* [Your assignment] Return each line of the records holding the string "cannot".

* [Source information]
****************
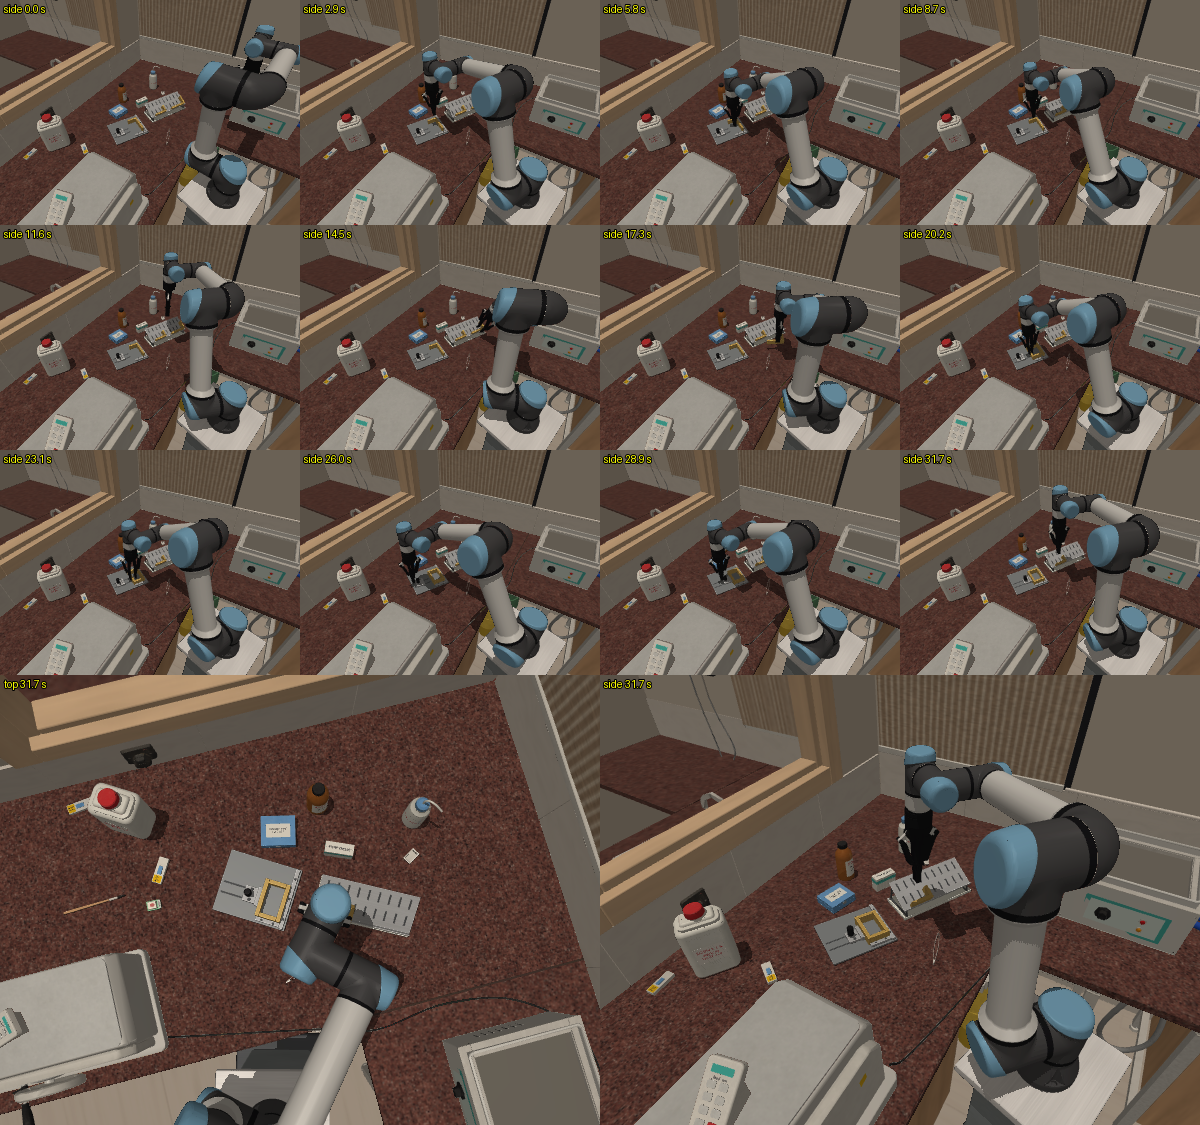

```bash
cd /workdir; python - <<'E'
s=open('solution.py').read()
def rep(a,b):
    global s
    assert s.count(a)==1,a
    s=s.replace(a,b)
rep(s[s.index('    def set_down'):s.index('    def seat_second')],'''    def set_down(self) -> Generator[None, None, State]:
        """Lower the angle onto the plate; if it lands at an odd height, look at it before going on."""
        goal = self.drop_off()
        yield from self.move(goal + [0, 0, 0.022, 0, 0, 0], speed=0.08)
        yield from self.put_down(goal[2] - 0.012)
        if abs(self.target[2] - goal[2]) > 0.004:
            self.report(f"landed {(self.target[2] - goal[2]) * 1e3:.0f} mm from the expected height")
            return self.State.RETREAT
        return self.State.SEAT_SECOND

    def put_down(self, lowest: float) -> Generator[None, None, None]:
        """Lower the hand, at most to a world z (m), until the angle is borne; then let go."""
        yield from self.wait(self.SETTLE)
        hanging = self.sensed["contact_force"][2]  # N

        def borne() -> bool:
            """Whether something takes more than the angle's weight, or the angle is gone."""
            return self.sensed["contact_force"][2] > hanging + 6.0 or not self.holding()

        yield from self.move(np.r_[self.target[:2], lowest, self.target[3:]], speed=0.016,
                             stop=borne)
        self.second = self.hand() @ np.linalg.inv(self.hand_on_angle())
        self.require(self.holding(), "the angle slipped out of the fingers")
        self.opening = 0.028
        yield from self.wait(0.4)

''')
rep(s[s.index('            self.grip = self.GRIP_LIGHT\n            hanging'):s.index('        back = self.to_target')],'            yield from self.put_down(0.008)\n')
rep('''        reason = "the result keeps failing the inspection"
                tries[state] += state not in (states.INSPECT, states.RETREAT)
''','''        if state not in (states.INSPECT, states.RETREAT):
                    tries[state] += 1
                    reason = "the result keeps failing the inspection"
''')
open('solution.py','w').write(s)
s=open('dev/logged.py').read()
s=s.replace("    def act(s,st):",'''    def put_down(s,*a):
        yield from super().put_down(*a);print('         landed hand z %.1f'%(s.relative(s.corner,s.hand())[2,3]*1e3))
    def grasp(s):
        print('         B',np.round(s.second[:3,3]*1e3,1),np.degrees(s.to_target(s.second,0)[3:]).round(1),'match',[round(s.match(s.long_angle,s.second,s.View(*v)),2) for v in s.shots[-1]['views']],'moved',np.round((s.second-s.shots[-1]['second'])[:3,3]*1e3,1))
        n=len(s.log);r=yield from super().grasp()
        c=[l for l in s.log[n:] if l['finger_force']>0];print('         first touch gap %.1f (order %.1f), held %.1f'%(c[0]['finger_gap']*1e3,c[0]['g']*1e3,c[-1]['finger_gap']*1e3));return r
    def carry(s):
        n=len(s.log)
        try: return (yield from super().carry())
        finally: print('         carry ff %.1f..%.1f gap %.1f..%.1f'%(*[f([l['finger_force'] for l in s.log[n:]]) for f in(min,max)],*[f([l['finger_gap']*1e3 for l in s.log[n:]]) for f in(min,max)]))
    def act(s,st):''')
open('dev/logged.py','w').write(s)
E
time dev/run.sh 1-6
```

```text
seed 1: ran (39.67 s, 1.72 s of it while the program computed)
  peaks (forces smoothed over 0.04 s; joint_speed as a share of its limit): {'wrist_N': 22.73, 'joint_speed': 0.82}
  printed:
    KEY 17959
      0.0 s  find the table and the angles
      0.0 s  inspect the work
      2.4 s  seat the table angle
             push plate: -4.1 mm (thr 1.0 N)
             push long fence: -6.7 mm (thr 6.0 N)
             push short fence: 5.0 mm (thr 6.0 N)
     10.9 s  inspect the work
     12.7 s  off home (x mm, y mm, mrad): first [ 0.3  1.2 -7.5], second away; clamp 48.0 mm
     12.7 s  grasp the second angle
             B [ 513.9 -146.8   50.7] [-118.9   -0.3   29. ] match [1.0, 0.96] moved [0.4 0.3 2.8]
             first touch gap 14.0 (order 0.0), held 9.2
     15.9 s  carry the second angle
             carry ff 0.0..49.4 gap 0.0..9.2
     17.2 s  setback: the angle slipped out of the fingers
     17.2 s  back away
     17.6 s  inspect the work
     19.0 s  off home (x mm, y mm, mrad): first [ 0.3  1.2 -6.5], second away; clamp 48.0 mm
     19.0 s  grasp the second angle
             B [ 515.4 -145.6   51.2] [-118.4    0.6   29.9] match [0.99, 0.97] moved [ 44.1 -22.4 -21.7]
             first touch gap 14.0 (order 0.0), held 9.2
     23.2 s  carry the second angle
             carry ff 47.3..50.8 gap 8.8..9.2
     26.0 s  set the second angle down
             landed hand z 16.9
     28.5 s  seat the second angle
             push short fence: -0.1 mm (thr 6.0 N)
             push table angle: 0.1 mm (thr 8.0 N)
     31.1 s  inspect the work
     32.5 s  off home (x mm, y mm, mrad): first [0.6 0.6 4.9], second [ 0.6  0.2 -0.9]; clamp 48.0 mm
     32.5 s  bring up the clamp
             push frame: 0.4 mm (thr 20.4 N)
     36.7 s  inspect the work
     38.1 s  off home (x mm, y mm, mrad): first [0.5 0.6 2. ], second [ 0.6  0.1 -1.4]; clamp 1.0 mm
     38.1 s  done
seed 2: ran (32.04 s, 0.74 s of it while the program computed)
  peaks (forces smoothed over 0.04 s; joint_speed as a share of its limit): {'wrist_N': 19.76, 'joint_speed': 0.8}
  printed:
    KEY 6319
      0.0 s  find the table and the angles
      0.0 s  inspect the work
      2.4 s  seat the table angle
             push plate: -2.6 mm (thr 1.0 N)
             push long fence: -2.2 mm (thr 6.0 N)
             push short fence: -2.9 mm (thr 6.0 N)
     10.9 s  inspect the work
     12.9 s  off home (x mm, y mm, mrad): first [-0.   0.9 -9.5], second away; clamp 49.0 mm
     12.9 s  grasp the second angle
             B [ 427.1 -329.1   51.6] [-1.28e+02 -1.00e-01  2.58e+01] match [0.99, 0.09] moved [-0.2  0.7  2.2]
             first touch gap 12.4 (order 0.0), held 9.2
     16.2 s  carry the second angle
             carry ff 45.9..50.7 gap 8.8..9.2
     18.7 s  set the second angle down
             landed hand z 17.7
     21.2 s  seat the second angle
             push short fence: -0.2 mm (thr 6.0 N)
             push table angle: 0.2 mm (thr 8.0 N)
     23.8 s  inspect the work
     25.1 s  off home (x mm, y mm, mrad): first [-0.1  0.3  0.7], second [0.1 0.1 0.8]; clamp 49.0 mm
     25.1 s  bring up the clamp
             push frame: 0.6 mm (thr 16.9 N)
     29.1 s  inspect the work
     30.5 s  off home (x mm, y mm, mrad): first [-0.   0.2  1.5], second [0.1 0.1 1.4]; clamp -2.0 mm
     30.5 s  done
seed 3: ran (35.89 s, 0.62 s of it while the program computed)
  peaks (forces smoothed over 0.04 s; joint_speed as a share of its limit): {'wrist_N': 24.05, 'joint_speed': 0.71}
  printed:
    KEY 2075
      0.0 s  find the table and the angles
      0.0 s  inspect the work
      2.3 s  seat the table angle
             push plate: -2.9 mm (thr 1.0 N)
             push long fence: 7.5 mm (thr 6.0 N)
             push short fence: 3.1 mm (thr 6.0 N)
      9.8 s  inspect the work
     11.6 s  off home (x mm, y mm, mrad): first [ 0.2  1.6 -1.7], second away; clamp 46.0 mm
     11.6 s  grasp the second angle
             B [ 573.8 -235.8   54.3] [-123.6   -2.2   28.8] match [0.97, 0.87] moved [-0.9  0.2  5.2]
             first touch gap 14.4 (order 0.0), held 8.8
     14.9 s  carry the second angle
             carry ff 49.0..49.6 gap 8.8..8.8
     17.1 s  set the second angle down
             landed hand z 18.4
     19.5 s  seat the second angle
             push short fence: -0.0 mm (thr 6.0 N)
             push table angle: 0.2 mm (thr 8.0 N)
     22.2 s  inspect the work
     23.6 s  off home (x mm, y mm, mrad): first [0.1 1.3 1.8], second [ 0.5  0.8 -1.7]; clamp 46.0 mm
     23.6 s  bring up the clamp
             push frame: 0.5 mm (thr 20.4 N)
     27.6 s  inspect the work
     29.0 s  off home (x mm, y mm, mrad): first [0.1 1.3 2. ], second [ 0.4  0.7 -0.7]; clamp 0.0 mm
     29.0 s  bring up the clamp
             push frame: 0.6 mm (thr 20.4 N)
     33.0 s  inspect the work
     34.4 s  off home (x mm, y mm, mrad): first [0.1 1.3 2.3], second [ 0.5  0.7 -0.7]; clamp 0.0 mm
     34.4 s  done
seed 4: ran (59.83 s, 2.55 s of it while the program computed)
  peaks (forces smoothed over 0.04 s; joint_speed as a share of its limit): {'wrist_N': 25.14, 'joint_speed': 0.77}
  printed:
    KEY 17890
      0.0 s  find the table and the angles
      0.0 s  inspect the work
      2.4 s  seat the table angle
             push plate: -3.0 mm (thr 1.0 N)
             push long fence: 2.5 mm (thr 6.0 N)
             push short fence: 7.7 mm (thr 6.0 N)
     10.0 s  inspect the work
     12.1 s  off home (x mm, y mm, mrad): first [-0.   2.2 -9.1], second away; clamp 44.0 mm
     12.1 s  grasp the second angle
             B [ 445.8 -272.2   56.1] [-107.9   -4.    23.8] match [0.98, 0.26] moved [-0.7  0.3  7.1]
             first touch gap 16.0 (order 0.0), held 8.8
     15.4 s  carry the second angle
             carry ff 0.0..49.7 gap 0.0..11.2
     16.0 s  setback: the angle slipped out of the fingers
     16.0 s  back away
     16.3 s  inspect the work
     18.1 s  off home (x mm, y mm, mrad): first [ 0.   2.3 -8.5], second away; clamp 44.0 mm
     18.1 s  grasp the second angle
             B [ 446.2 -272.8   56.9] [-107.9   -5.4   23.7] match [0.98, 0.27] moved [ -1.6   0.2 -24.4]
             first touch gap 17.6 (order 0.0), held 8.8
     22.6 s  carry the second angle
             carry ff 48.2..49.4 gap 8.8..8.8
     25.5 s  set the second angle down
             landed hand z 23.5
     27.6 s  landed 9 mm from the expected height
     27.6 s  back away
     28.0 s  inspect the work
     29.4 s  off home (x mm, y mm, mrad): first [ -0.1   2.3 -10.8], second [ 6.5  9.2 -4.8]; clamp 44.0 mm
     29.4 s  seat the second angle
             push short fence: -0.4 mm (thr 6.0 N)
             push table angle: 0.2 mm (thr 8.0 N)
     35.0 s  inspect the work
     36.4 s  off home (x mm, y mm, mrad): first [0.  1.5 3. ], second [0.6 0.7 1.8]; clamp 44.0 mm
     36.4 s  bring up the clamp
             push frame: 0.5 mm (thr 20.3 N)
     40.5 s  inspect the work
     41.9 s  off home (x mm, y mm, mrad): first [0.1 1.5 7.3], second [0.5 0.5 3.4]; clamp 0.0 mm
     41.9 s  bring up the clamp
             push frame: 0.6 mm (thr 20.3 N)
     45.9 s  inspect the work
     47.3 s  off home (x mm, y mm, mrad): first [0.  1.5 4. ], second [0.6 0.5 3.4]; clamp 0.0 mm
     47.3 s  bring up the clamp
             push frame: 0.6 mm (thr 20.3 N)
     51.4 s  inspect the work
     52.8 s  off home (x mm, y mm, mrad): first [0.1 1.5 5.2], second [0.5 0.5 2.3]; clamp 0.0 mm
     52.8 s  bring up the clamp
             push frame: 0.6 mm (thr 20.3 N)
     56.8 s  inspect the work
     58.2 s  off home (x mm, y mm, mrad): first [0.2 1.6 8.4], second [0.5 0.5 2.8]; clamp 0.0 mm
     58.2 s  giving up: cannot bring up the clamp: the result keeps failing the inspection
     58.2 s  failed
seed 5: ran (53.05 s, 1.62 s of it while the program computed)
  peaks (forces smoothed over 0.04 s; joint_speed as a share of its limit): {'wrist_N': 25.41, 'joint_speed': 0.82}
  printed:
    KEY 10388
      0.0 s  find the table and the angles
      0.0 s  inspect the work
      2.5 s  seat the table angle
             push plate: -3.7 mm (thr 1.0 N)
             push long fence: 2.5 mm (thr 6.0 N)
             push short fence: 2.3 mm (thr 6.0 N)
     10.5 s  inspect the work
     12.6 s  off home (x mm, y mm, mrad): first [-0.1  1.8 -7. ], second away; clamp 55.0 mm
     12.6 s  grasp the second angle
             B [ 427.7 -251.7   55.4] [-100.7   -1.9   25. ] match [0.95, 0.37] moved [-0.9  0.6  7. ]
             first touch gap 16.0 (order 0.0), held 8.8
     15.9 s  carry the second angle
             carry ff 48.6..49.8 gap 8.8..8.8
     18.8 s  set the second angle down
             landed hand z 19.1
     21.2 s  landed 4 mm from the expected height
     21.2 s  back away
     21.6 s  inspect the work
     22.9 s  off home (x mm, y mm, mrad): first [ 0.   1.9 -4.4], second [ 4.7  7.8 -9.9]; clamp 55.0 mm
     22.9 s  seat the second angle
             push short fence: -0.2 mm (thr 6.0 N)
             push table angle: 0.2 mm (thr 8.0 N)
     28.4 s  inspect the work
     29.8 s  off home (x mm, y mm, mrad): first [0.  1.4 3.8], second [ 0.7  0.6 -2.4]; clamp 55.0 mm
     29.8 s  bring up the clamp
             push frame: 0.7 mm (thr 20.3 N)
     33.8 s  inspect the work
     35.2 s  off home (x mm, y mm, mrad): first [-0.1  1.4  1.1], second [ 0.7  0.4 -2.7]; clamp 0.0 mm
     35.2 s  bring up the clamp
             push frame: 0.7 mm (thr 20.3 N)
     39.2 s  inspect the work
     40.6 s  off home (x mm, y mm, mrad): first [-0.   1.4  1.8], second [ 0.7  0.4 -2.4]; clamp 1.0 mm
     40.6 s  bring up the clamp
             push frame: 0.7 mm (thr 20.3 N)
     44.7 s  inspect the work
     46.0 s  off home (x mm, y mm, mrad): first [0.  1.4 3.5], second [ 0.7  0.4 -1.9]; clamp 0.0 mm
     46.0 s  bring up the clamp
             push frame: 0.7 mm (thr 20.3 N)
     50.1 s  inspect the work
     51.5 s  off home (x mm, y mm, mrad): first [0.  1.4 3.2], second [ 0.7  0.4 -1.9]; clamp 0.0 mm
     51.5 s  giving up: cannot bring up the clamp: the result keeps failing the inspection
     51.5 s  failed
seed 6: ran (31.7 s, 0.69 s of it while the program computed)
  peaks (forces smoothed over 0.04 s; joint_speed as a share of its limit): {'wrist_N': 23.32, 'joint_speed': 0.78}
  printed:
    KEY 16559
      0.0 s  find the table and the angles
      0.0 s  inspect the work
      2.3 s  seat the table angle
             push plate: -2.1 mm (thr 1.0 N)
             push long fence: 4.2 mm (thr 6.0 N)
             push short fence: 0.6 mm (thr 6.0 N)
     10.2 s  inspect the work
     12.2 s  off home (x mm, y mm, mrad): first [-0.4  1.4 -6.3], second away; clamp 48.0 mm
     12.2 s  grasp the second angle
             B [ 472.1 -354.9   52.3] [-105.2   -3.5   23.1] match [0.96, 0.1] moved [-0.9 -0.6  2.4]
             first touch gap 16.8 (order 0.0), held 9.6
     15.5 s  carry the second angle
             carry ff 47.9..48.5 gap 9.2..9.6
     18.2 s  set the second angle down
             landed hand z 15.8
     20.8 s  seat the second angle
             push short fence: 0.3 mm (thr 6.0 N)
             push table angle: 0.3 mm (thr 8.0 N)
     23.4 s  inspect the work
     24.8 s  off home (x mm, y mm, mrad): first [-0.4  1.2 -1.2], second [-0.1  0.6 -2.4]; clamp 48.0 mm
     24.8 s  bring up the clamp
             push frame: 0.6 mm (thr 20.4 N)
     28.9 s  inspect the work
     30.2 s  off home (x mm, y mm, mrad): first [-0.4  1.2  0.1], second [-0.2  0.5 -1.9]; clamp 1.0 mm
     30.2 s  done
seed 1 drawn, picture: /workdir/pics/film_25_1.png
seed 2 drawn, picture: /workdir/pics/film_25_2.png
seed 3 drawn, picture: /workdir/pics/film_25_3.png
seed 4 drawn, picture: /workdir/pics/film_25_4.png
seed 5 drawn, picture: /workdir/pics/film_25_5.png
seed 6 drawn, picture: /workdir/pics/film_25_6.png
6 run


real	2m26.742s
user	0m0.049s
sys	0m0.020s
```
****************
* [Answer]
     58.2 s  giving up: cannot bring up the clamp: the result keeps failing the inspection
     51.5 s  giving up: cannot bring up the clamp: the result keeps failing the inspection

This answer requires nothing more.